By Joannes Vermorel, December 2016
We are uncovering better ways of optimizing supply chains
by doing it and helping other to do it. Through this work, we have come to value that:
- All possible futures must be considered; a probability for each possibility.
- All feasible decisions must considered; an economic score for each possibility.
- There are no absolutes, only relative costs and opportunities.
- Being in control requires automation of every mundane task.
- Data requires more efforts and brings more returns than you expect.
1. All possible futures must be considered; a probability for each possibility
Customers themselves don’t always know for sure what they will buy, when they will buy, or if they will buy at all. Uncertainty cannot be denied and should be embraced instead. Yet, uncertainty does not imply that all futures are equally probable. Some futures are more likely to take place than others. The goal of the forecasting process is to assign a probability to every single possible future. Modern computers have bewildering processing power, and while assessing all those probabilities requires significant processing power, this no longer represents a blocking issue.

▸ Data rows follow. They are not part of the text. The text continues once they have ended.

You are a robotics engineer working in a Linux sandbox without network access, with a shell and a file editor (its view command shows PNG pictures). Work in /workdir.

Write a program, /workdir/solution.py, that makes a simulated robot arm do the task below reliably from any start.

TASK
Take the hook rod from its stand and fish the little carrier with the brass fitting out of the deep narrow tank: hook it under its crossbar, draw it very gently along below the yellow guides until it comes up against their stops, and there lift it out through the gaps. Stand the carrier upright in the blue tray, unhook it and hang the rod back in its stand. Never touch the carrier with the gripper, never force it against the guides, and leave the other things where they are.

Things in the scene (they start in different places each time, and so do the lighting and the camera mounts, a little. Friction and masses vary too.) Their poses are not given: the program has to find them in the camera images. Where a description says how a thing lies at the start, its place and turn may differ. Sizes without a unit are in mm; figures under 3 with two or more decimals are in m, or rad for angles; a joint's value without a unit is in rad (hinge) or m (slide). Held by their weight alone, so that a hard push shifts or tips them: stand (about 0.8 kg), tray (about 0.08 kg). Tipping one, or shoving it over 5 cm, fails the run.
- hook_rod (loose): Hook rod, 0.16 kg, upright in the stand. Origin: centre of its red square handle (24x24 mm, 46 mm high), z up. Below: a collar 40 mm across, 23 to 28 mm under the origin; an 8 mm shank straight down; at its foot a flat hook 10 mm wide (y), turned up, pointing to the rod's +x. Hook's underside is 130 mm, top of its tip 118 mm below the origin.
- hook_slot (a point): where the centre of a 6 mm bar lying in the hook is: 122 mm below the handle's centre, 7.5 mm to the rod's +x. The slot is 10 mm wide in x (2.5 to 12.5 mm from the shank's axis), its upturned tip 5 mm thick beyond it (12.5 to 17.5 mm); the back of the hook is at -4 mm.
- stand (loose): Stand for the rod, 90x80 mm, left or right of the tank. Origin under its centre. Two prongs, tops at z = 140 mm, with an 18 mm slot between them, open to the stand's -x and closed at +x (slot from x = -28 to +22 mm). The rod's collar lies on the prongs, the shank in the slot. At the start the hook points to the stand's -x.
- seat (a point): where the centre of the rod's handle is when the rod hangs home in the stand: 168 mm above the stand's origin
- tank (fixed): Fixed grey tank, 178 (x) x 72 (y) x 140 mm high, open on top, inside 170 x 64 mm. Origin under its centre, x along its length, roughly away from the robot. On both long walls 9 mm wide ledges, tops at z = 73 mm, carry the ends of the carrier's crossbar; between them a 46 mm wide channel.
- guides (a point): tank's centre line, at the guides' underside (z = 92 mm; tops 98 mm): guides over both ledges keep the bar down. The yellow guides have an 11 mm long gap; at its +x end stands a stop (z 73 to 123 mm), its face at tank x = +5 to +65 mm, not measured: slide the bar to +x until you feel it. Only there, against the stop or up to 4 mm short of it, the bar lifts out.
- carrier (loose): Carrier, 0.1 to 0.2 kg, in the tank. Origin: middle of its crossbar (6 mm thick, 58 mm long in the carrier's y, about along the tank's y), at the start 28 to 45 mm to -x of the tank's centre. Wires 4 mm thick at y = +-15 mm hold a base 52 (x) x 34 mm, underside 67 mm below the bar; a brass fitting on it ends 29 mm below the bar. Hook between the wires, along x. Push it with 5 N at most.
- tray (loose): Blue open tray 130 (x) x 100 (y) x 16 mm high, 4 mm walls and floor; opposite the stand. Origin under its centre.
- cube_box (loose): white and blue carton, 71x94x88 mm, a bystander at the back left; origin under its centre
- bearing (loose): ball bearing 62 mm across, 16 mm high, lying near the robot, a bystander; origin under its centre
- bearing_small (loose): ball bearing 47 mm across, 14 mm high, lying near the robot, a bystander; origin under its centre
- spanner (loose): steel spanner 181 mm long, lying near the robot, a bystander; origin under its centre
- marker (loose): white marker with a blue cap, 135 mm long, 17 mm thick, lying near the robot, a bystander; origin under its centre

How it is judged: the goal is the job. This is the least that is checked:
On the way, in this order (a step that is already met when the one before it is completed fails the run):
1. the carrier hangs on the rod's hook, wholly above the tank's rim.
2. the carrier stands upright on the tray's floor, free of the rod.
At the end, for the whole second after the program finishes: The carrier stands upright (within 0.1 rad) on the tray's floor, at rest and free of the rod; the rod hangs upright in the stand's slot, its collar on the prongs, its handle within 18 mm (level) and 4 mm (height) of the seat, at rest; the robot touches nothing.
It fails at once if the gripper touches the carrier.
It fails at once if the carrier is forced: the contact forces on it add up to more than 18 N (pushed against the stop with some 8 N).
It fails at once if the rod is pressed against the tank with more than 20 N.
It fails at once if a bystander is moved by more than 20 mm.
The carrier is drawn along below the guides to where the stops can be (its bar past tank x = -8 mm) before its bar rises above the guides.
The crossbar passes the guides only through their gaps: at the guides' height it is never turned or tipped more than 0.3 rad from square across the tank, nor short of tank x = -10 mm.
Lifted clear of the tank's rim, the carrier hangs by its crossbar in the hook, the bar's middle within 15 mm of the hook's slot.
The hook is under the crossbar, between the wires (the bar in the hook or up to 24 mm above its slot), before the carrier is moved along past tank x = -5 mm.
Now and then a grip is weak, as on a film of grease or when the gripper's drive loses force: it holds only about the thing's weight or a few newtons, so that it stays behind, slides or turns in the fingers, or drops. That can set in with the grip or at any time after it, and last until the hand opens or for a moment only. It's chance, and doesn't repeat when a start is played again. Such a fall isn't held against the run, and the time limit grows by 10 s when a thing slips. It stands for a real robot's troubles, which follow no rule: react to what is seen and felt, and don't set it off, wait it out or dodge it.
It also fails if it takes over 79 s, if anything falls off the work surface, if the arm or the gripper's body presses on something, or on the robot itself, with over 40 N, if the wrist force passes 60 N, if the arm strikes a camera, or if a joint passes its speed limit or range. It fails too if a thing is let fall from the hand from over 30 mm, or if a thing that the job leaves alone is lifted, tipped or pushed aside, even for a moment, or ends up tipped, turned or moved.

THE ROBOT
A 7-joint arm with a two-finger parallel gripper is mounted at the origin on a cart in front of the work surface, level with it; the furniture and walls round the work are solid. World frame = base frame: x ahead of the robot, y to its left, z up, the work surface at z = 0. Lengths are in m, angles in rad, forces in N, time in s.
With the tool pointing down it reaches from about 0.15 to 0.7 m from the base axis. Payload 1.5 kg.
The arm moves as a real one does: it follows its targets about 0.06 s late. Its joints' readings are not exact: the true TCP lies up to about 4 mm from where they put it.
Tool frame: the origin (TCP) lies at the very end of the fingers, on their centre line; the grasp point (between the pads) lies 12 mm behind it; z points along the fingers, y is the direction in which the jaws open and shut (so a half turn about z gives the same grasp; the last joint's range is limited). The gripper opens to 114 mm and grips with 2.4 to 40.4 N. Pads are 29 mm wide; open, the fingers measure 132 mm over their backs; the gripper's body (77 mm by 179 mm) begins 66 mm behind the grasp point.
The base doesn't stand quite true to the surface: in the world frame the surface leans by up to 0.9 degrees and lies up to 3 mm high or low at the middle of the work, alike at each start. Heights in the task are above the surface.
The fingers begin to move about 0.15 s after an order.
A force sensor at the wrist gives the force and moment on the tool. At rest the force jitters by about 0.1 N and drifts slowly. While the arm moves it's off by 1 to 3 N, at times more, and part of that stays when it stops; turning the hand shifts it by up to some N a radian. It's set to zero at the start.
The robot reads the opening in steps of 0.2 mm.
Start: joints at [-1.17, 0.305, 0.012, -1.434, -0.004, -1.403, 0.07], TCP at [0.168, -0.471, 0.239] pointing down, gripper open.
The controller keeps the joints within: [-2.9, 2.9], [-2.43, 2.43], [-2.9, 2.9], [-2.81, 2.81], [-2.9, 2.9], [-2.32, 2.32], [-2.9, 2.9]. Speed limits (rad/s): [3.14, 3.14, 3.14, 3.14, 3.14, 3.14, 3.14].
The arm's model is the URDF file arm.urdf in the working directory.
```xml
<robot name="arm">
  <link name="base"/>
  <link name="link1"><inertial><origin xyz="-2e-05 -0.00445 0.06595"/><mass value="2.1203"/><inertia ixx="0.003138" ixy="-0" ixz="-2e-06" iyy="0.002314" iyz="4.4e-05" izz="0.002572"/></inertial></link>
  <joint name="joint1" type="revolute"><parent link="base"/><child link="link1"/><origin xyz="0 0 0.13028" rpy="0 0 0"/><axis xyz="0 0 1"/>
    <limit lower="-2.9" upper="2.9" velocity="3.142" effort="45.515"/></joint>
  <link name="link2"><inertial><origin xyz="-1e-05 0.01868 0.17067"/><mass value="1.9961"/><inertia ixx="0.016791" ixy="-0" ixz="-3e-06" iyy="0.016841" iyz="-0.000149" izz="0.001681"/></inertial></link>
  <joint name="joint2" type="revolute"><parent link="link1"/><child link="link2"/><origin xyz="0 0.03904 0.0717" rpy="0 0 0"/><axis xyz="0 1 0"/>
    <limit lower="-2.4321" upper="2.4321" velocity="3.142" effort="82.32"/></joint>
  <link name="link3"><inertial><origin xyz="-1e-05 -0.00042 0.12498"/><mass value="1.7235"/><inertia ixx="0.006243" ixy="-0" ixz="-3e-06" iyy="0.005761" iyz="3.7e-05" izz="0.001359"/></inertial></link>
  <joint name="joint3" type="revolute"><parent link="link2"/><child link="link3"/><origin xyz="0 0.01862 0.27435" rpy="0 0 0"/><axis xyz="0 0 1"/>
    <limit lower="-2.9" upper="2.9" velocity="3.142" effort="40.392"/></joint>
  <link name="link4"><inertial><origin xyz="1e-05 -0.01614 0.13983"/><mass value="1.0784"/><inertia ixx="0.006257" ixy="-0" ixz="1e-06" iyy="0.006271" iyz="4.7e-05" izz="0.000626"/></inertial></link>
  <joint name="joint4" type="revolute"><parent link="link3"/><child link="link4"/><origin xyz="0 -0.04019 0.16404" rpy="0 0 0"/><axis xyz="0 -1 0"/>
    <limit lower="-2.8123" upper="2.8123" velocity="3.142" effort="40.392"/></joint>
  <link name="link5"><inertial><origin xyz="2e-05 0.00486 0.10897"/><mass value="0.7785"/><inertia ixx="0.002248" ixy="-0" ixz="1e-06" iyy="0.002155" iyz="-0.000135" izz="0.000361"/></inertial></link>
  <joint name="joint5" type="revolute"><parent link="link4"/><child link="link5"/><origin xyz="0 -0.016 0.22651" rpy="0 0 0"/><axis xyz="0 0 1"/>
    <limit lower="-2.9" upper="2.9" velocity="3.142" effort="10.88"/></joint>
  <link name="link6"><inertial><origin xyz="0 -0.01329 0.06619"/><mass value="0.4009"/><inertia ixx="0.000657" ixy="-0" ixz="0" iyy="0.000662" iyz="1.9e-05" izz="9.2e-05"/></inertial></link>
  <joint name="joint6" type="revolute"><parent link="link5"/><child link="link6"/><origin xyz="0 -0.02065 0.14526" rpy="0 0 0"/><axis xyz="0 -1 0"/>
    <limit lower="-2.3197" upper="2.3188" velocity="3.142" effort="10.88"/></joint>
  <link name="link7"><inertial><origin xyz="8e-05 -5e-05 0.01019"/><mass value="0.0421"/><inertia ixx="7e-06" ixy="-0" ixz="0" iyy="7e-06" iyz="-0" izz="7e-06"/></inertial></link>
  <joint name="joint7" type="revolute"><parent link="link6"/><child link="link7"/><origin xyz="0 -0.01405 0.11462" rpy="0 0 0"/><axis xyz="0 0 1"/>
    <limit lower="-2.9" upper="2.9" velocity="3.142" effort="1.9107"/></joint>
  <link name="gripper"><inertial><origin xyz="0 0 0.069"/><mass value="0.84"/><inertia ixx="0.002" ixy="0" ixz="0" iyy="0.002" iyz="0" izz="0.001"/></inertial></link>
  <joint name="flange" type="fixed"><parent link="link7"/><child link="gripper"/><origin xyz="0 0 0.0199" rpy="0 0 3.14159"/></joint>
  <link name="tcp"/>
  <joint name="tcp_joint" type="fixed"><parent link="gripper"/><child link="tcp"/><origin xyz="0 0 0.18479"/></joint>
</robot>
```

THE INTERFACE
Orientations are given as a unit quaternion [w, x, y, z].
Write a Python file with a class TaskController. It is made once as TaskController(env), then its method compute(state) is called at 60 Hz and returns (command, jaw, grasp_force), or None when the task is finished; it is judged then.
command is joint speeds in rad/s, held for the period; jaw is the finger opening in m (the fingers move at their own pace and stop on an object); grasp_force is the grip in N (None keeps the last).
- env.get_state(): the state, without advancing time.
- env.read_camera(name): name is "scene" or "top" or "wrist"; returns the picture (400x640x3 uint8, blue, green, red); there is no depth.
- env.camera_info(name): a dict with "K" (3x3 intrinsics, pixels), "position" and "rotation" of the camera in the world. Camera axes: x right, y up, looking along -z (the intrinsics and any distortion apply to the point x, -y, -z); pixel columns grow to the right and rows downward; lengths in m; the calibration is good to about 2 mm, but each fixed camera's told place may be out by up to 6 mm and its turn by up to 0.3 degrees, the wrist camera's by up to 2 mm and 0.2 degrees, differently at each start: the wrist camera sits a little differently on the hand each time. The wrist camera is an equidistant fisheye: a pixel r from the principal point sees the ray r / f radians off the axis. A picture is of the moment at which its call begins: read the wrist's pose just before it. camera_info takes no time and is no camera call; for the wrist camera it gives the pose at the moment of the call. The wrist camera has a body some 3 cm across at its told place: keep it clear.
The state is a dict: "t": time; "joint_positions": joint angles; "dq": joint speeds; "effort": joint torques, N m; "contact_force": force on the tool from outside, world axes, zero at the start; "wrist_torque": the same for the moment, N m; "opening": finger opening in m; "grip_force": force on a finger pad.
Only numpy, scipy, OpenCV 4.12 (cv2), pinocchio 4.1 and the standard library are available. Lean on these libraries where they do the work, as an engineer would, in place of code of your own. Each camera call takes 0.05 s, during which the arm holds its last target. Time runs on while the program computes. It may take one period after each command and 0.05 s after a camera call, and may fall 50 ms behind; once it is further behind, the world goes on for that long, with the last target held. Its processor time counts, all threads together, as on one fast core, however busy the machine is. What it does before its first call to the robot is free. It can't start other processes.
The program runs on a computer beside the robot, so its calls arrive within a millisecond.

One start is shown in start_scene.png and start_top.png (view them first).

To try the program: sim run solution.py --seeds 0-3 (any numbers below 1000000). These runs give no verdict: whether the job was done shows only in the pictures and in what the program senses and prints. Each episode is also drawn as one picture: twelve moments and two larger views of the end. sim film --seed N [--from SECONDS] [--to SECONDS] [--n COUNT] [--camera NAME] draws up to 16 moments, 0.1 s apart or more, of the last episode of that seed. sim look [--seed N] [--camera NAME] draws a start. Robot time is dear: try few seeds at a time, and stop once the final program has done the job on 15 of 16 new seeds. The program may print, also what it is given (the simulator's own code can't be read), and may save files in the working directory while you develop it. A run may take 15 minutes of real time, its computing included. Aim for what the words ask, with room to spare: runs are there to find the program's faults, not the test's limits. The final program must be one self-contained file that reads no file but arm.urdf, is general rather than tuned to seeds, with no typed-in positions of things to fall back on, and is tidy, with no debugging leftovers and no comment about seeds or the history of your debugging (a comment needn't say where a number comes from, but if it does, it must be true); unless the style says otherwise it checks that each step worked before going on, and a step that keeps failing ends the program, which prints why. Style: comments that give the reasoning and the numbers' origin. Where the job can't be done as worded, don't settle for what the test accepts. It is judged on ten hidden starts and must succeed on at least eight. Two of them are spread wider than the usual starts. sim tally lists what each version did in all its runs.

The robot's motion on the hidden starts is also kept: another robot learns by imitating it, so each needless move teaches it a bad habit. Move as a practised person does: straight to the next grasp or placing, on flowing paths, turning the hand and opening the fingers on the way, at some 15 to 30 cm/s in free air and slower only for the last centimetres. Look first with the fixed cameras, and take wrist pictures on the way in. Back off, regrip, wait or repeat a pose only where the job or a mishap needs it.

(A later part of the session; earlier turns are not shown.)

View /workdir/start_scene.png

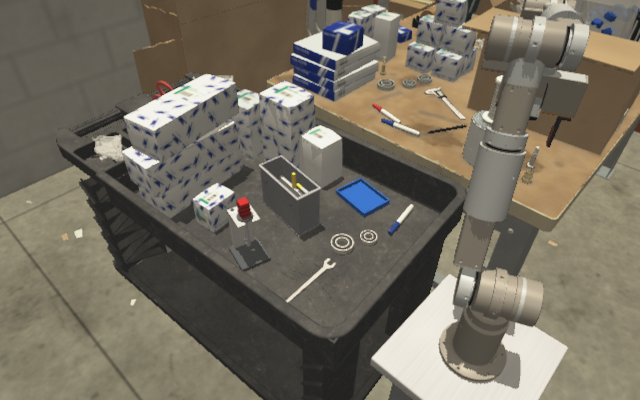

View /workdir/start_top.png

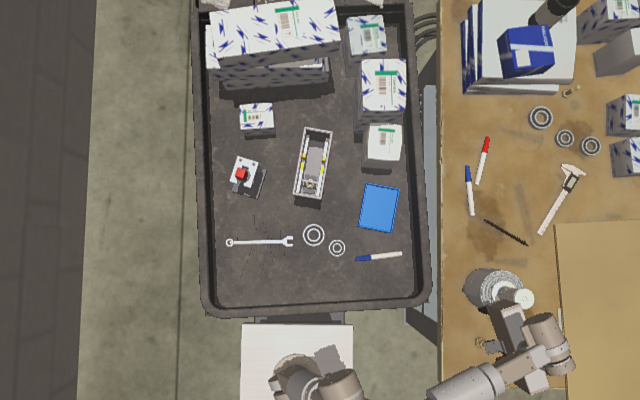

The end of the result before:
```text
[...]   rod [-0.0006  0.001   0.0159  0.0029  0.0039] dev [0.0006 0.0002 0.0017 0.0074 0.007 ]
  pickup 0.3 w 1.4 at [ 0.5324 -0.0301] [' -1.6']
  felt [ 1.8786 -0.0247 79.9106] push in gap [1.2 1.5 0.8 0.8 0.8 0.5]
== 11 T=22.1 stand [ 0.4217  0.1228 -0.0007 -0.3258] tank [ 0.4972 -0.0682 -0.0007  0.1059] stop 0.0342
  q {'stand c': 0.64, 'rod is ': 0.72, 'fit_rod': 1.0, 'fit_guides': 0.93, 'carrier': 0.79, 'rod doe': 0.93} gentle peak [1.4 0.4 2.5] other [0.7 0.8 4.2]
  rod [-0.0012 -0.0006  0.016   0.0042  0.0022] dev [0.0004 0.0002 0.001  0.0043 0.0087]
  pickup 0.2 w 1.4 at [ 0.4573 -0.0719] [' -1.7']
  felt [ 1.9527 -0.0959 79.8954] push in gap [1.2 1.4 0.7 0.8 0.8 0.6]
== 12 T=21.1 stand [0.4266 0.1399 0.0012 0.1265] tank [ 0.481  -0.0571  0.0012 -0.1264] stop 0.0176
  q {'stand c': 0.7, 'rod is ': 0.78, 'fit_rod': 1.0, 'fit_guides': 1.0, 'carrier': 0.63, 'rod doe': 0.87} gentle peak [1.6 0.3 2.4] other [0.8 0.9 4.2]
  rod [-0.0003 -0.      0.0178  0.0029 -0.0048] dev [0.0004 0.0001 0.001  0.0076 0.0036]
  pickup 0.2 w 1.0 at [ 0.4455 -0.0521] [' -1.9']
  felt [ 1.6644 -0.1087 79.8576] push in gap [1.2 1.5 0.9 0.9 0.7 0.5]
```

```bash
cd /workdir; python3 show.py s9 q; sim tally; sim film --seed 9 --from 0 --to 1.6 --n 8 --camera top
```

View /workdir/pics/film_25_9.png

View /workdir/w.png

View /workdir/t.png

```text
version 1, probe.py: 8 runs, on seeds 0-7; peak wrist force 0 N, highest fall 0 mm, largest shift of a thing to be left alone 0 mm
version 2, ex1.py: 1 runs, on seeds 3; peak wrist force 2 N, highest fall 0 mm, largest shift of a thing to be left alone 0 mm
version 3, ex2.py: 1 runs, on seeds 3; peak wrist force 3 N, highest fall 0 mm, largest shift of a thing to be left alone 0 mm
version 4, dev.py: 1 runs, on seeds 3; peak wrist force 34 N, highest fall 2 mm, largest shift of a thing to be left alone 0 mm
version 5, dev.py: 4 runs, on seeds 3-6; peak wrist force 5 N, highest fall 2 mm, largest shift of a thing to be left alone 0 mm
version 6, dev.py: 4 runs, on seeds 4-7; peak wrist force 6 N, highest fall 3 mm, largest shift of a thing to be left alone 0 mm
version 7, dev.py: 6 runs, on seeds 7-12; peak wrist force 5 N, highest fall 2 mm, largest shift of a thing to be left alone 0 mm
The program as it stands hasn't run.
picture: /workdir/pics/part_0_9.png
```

2. All feasible decisions must be considered; an economic score for each possibility
Every unit of goods that you have in stock involves making at least one decision per day: to keep the unit where it is or to do something else with it. Every unit that you don’t have in stock, whether because it has not yet been purchased or because it has not yet been produced, also requires making one decision per day: whether this extra unit should be “materialized” or not. All those decisions should be considered every day, for every product, for every location, for every supplier, for every route. Again, while processing power might have been an issue in the past, it is not an obstacle anymore.
3. There are no absolutes, only relative costs and opportunities
Zero stocks, zero stock-outs, zero delays are only rather theoretical limits of your supply chain; those are not practical, feasible - and certainly not profitable - options. One key supply chain goal is to minimize the dollars of error, not the percentages of error. Thinking that improving percentages of error automatically translates into cost savings is a fallacy. Inventory costs must be balanced with stock-out costs. Purchase price must be balanced with purchased quantities. Any optimization is fundamentally dependent on the metrics that are being optimized. Bypassing financial metrics is not an option because every decision yields its own costs and benefits, while every indecision generates lost opportunities. Metrics are not given but hard-earned. Refining the metrics to be optimized may require as much effort as refining the optimization itself.
4. Being in control requires automation for every mundane task
Automation is the key for giving back management the control of their own supply chain. If taking care of the unending stream of supply chain decisions requires an unending stream of manual entries, then supply chain practitioners are the slaves of their own supply chain solution. Being required to manually supplement the solution with unending manual entries is the opposite of being in control.
Being in control means that all strategic insights are properly factored into the millions of decisions being made in relation to your supply chain. Whenever any market experiences change, the strategic insights must be revised too. Revising a supply chain solution in order to account for the new elements in a company’s strategy should be painless, ideally done within hours, not within weeks. What’s more, there should be no limit to the amount of expert knowledge that can be injected into the automation.
5. Data requires more efforts and brings more returns than you expect
If your supply chain is significant and has been operating for years, then preparing your supply chain data is a major undertaking. Very few practitioners realize how much depth tends to be present in data, and as a rule of thumb, the IT department almost never does. The primary challenge lies in establishing the semantic of the data: what data actually means. The semantic is dependent not only on the software being operated, but also on the many operational processes being followed as well.
Yet, the upside is that uncovering the precise semantic of data nearly always yields benefits on many different levels - control, reliability, productivity - with most of the gains not even planned for. Subtle causes that have been wreaking intermittent supply chain havoc for years are finally uncovered. Possibilities for simplifying processes and systems become visible at last. Finally, management gets figures that can finally be trusted to support more ambitious project initiatives.
This manifesto summarizes the philosophy adopted by Lokad for tackling supply chain challenges. Our technology provides the building blocks for implementing this vision in your company. Our probabilistic forecasting engine assigns a probability for each possible future. Our numerical solvers consider and score all possible decisions. End-to-end automation is achieved through Envision, our programming language. Our team provides the expertise and experience necessary for executing the initiative. We will help you craft the metrics your company needs. We will help you make the most of the data you have; even if it's not yet the data you wish you had.